On the other hand, according to the aspect of the invention, there
is an advantage in terms of not using the second capacitive element
of the aspect of the invention. In addition, a driving circuit in
the aspect of the invention (for example, a fourth embodiment) may
vary a voltage between the control terminal and the first terminal
with the passage of time by varying the driving potential for the
driving potential line during the fourth period.
[0015] Further, a method for varying the potential at the control
terminal during the first period is also arbitrary. For example, a
driving circuit in the aspect of the invention (for example, the
first embodiment) may vary the potential at the control terminal
due to a capacitive coupling with the first capacitive element by
varying a potential at the first electrode during the first period.
In addition, the aspect of the invention (for example, the third
embodiment) in which the driving circuit varies the potential at
the control terminal due to a capacitive coupling with the second
capacitive element by varying the capacitance potential during the
first period, is appropriately employed by the above-described
aspect of the invention. According to the aspect of the invention,
there is an advantage in that an amplitude of a potential for the
signal line can be reduced as compared with the aspect of the
invention.
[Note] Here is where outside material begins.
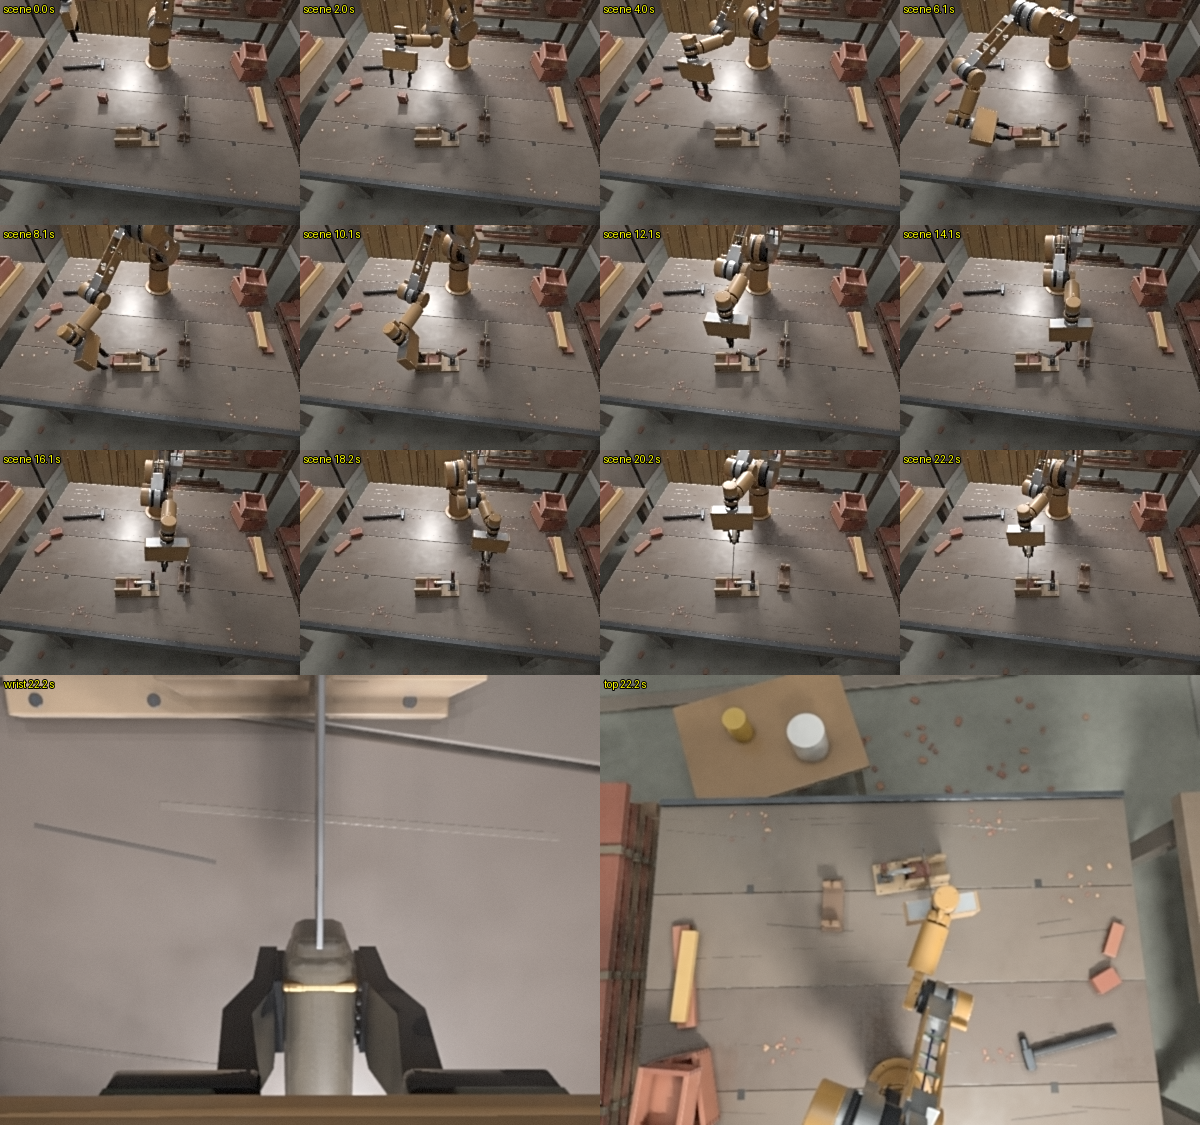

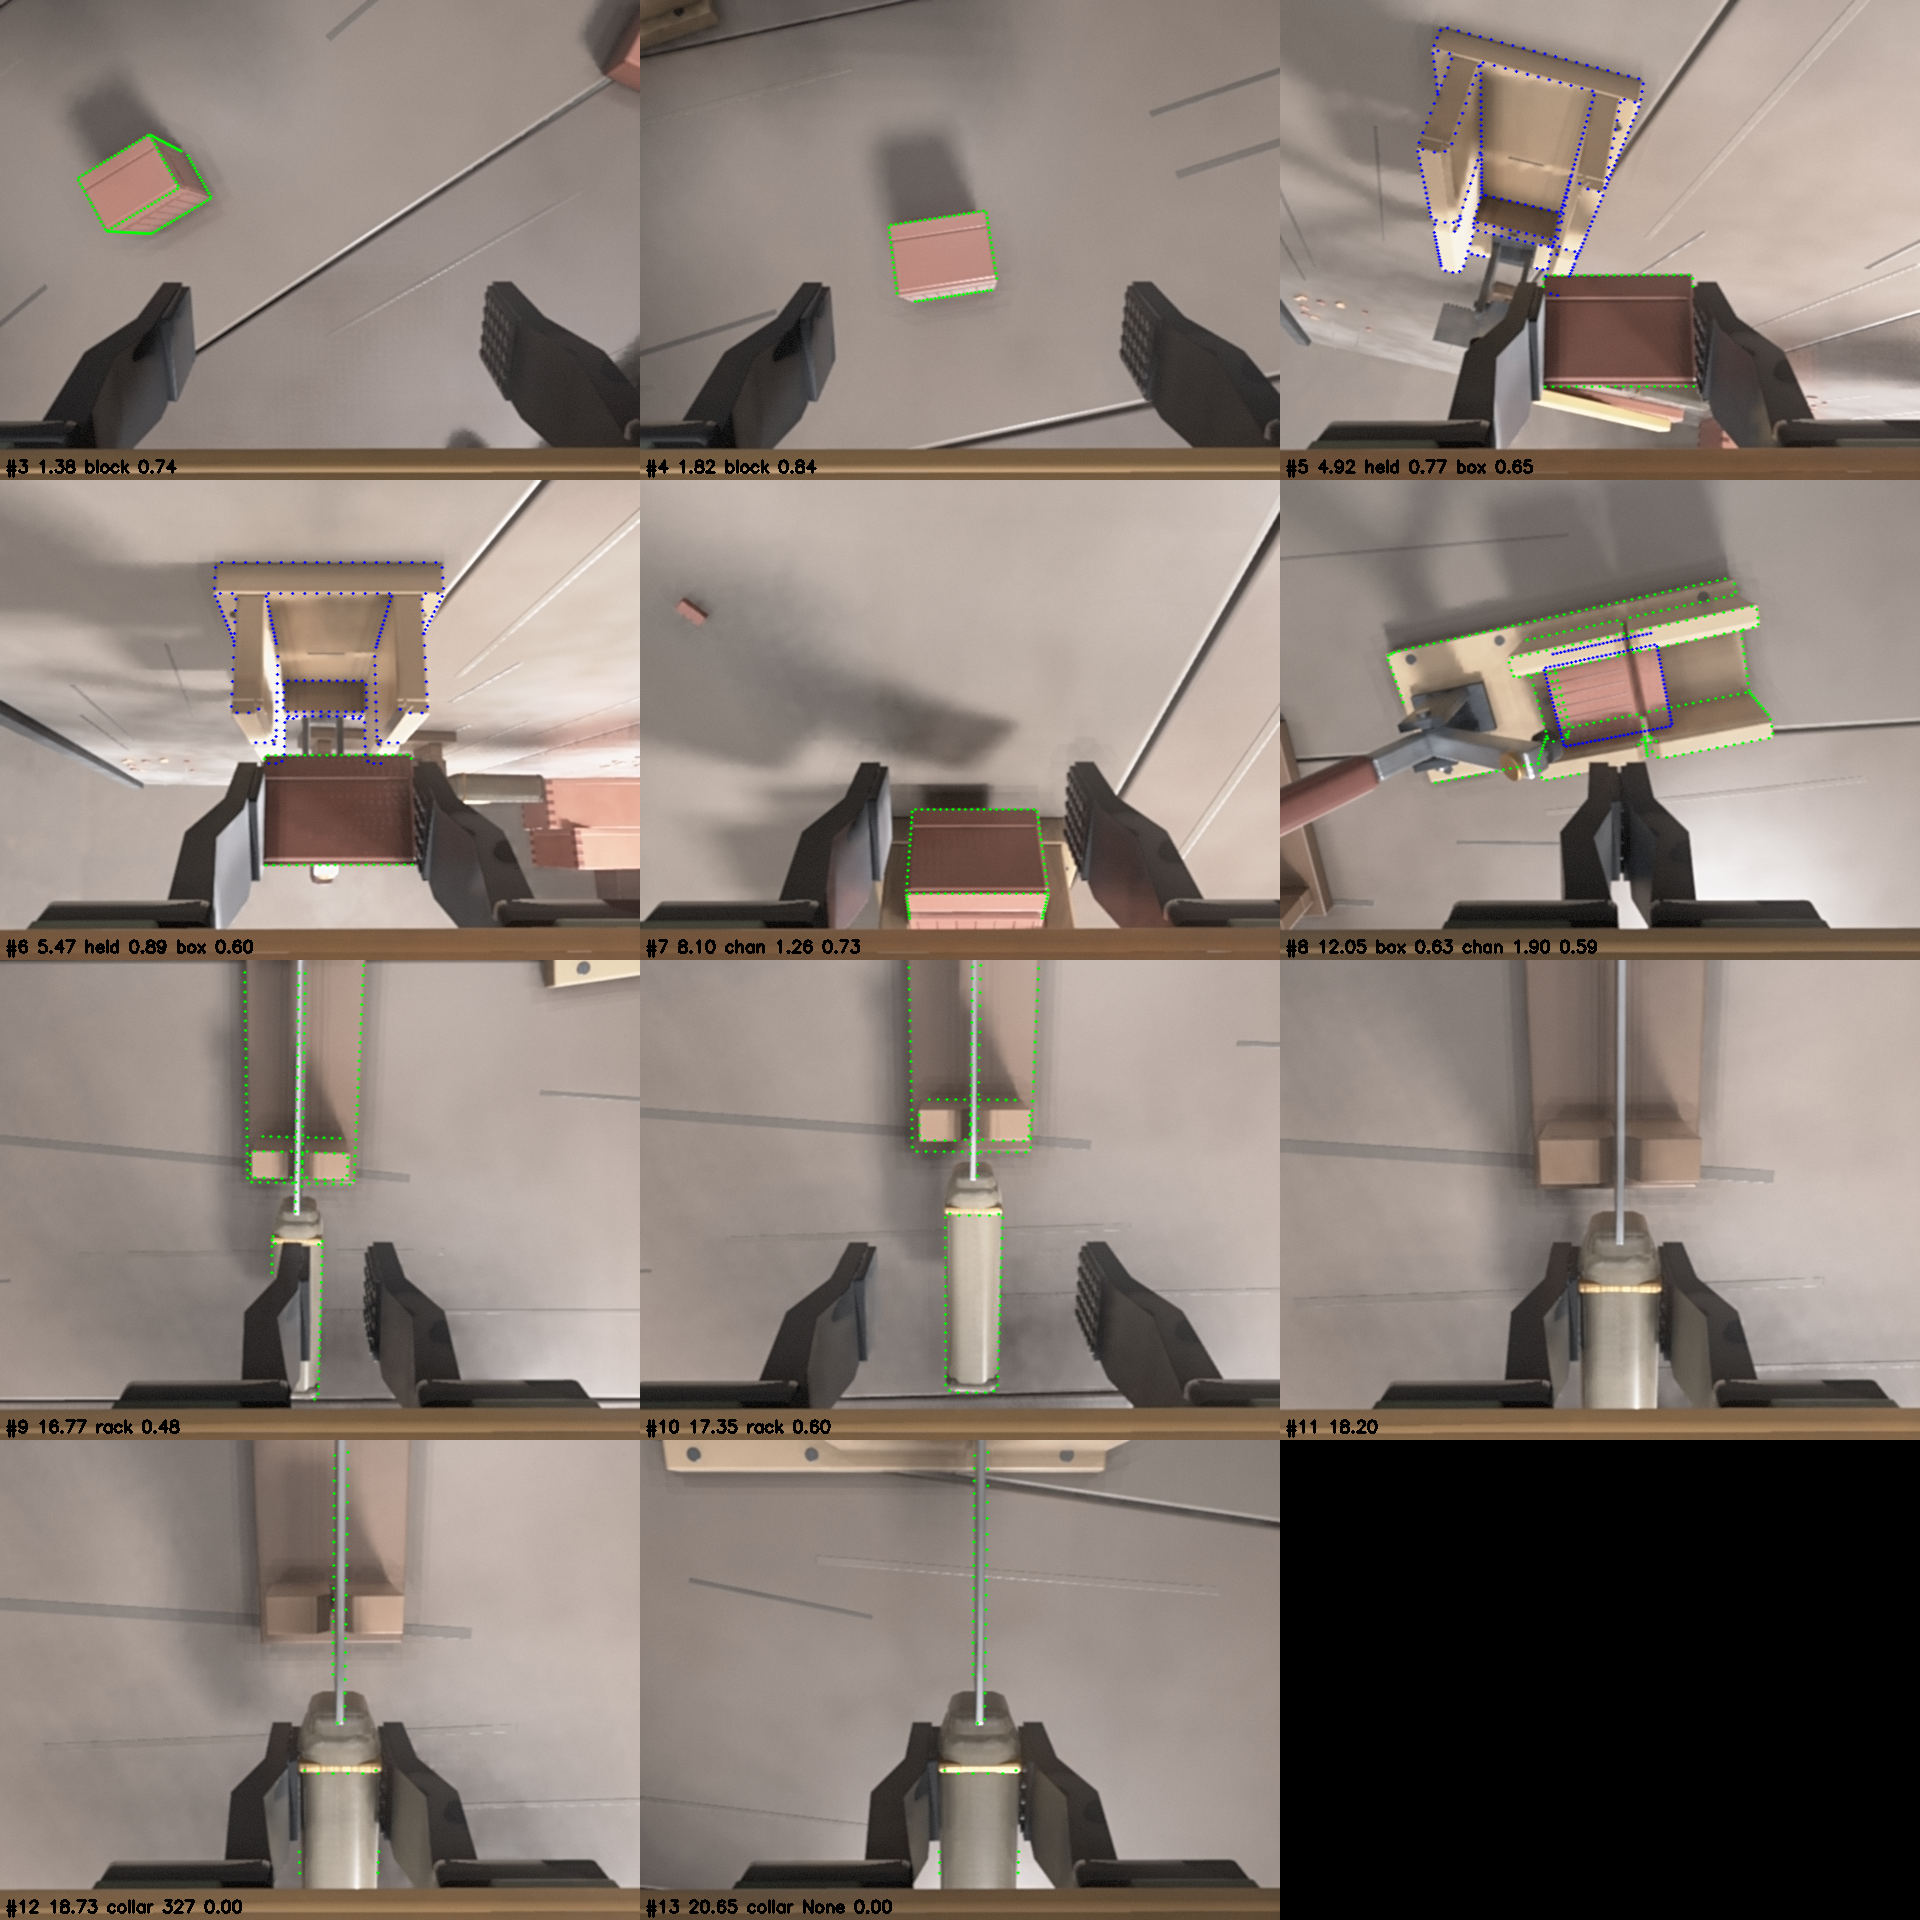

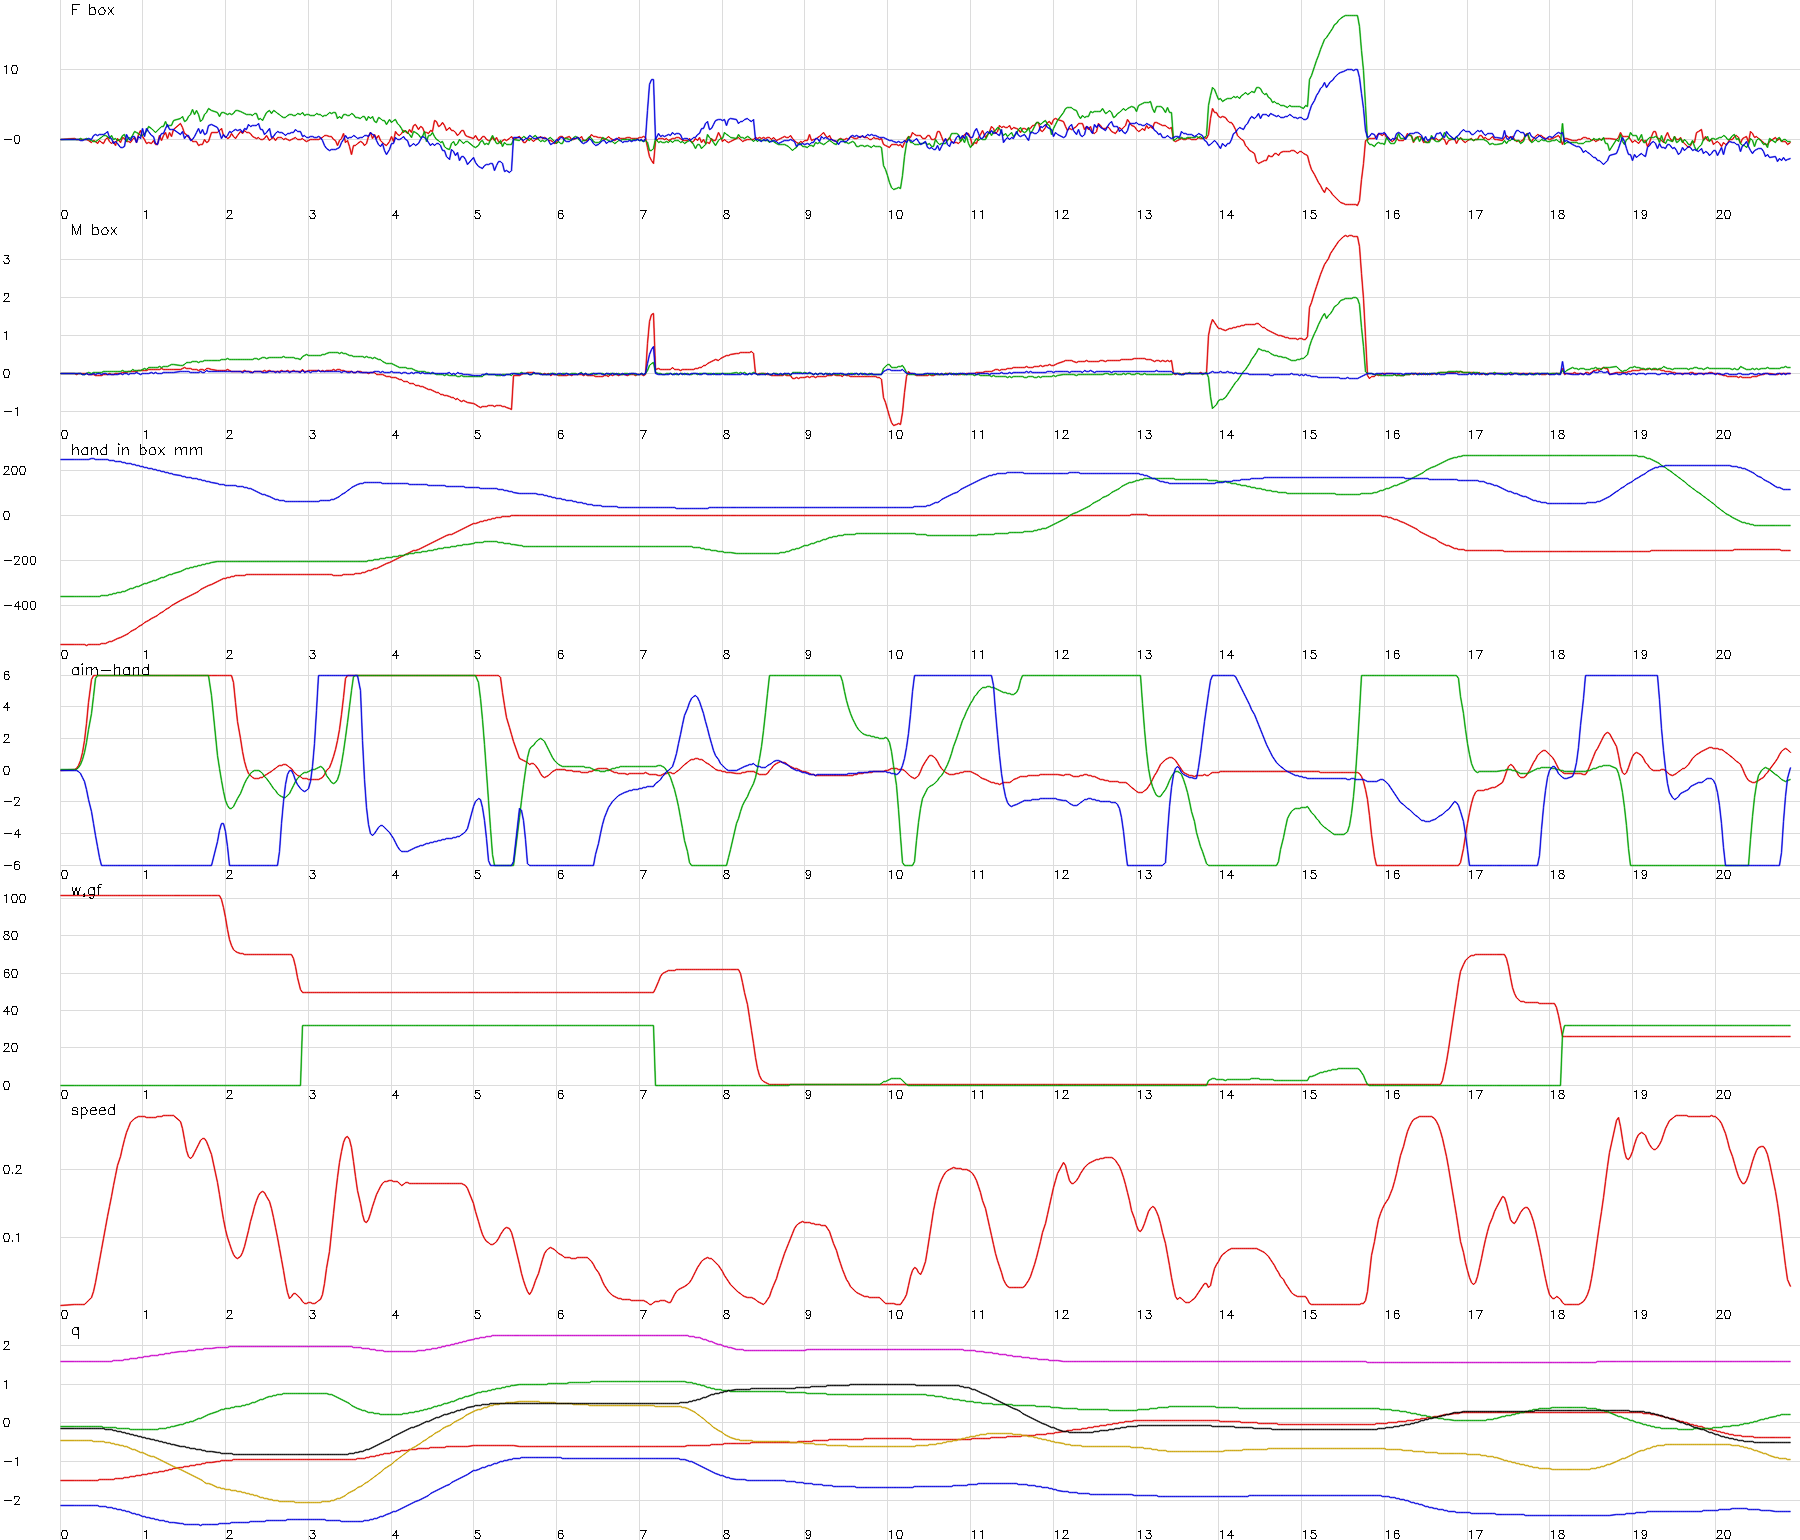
On the other hand, according to the aspect of the
invention, there is an advantage in terms of not using the second
capacitive element of the aspect of the invention.
[0016] The electro-optical device related to the above-described
respective aspects may employ the aspect of the invention in which
the driving circuit varies a voltage between the control terminal
and the first terminal with the passage of time such that the
driving transistor is changed from a turned-off state to a
turned-on state at a time point corresponding to a designated
grayscale within the fourth period, and the aspect of the invention
in which the driving circuit varies a voltage between the control
terminal and the first terminal with the passage of time such that
the driving transistor is changed from a turned-on state to a
turned-off state at a time point corresponding to a designated
grayscale within the fourth period. However, from the viewpoint of
reducing time from the start point of the fourth period till a
viewer can recognize the content of a displayed image, the aspect
of the invention is particularly preferable in which a viewer can
recognize the content of a displayed image from the start point of
the fourth period.
[0017] In the preferable aspect of the invention, the driving
circuit applies a voltage with an opposite polarity to the polarity
of a case where the driving transistor is turned on during the
fourth period, to the electro-optical element during the first
period. In the above-described aspect, since a voltage (a reverse
bias) with an opposite polarity to a voltage (a forward bias)
applied in a case where the driving transistor is turned on during
the fourth period is applied to the electro-optical element during
the first period, an application of a DC component to the
electro-optical element is reduced as compared with a configuration
where a voltage is not applied to the electro-optical element
during the first period. Therefore, it is possible to suppress
deterioration in characteristics of the electro-optical element
caused by the application of the DC component.
[0018] An electro-optical device related to an appropriate example
of the aspect of the invention (for example, a fifth embodiment)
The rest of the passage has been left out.